Why, he asks, is there much more poverty in Nigeria today than there was before oil was first discovered? His answer: Nigeria’s leaders don’t need Nigerians. They don’t need a tax base. All the money the politicians need comes from oil revenues. In fact, Shaxson says, the Nigerian government would probably prefer having far fewer people in the country to bother them with their demands. Poisoned Wells provides some insight into why the Niger Delta is such a violent place. Unlike Angola, Equatorial Guinea and Congo, where most of the oil is off-shore and out of sight of the impoverished masses, oil rigs in the Niger Delta are smack in the middle of the villages of some of the poorest people on the continent. The people of the Niger Delta watch the oil come out of the ground and get shipped off from tanker terminals that used to be slaving stations. Officially, the oil revenues are supposed to be shared with the oil producing states. There’s a lot of disagreement about how that sharing system should work.

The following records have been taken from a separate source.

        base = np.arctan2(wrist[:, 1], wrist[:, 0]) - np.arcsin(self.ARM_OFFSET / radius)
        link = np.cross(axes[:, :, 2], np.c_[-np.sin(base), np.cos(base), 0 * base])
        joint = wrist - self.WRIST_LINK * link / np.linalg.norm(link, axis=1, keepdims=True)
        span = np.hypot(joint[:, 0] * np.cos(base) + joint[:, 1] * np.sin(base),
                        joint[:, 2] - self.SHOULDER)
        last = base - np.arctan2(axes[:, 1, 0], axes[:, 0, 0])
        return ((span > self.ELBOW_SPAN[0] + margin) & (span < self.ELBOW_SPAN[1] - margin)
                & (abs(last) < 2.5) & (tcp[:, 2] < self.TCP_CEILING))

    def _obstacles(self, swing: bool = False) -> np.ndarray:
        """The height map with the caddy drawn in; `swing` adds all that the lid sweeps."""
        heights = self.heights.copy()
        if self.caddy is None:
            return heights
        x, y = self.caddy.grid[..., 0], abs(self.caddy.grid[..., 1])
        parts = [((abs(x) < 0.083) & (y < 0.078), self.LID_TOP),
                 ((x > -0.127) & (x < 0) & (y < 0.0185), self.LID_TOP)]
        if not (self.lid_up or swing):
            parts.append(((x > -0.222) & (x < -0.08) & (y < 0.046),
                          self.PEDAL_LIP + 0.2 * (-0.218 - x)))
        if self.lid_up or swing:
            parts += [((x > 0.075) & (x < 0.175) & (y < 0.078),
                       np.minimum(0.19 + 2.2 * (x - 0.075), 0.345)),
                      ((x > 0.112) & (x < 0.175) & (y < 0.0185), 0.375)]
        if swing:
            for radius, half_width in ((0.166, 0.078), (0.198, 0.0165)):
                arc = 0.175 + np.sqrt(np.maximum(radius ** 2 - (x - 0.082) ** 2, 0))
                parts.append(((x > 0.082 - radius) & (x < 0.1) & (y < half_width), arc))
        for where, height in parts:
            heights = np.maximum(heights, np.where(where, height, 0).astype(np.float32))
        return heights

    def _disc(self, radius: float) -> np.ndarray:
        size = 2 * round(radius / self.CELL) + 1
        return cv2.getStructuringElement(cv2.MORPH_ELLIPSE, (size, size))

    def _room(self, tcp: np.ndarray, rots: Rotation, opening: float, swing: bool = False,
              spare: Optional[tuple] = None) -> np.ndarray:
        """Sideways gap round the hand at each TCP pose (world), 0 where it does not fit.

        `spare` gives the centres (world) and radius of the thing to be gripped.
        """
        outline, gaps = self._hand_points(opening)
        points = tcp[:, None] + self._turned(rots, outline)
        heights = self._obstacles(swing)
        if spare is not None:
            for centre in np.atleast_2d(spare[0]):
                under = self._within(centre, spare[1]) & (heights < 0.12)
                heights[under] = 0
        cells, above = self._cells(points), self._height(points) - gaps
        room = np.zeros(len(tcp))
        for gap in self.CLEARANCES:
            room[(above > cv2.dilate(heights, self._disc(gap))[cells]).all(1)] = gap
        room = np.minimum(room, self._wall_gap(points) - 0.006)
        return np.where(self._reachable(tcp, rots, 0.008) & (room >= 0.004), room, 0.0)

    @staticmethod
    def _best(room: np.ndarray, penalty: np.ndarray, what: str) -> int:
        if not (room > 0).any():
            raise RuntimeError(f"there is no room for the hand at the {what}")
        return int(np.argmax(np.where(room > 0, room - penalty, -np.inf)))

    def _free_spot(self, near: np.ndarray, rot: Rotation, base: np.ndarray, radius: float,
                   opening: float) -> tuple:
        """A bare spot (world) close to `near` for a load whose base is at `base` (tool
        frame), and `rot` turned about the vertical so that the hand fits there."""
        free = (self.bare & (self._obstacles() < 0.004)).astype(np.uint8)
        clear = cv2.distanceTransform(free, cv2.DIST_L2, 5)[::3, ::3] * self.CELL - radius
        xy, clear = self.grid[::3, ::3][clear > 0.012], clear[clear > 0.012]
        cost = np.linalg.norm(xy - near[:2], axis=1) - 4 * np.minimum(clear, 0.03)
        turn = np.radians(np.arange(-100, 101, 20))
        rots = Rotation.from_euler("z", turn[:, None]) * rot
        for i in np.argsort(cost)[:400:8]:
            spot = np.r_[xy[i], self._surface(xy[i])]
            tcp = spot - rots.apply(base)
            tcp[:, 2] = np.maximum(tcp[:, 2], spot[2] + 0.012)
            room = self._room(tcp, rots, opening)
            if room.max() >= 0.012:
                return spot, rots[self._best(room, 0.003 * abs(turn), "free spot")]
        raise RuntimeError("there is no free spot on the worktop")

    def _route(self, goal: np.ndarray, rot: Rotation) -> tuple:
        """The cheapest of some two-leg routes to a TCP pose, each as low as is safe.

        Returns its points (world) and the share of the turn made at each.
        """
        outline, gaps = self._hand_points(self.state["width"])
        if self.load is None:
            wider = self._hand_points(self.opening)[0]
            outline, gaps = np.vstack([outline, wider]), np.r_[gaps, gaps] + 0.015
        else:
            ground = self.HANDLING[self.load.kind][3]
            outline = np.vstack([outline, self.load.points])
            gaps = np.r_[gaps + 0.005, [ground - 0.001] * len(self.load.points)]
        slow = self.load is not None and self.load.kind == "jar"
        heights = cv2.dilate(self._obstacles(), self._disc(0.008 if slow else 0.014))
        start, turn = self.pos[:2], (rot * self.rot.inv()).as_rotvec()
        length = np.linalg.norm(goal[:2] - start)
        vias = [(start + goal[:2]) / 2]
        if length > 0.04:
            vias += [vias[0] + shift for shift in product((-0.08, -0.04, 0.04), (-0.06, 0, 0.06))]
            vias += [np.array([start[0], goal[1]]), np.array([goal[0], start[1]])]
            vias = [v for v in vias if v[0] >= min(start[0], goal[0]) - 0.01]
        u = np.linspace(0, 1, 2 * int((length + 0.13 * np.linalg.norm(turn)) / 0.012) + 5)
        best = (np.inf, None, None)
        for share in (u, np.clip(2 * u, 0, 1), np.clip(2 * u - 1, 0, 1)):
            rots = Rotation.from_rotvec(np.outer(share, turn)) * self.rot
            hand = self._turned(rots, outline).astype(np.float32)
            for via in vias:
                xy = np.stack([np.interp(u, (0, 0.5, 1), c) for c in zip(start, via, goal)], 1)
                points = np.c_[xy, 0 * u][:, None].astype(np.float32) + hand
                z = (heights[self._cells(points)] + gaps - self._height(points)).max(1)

Shaxson suggests watching the mafia movie classics Goodfellas and The Godfather to help understand the politics of the Delta, describing the films as “a crash course in Nigerian corruption and violence associated with anger”.

Angola is the only country in southern Africa that doesn’t live in the economic shadow of South Africa. Oil has much to do with Luanda’s attempts to become the second economic powerhouse in the region. Money from oil that isn’t disappearing into offshore accounts – and Shaxson goes into great detail on how these accounts operate – is being put into infrastructure.

However, Shaxson claims that Angola is following the same path Nigeria followed in the early days of the Niger Delta oil boom, building showcase projects and forgetting the people on the ground, despite the windfall from higher oil prices. He says Angola’s oil success is hollow. It’s obvious that Shaxson is passionate about his subject. He has been covering the politics and economics of African oilp r o d u c i n g nations for more than a decade, writing regularly for the Financial Times and the Economist. It’s also clear that he knows more than he puts on paper. Several asides are made in Poisoned Wells about names and details he’s simply too terrified to write down. I’m not certain that I would be at ease reading this book at a café in Libreville or Luanda without covering it in brown paper. It’s strong, it names names and it points fingers. It’s also not all bad news. Shaxson concludes with considered responses to the enormous obstacles the oil-producing states need to remove to begin building their countries. Radical surgery is what he says is required to put things right. One of the most obvious remedies he says is to change the laws on international banking and taxation.

If money can’t be hidden overseas, an alternative might be to spend it at home. Keeping the status quo, he argues, will ultimately be worse for all concerned.

Poisoned Wells is published by Palgrave Macmillan at R394.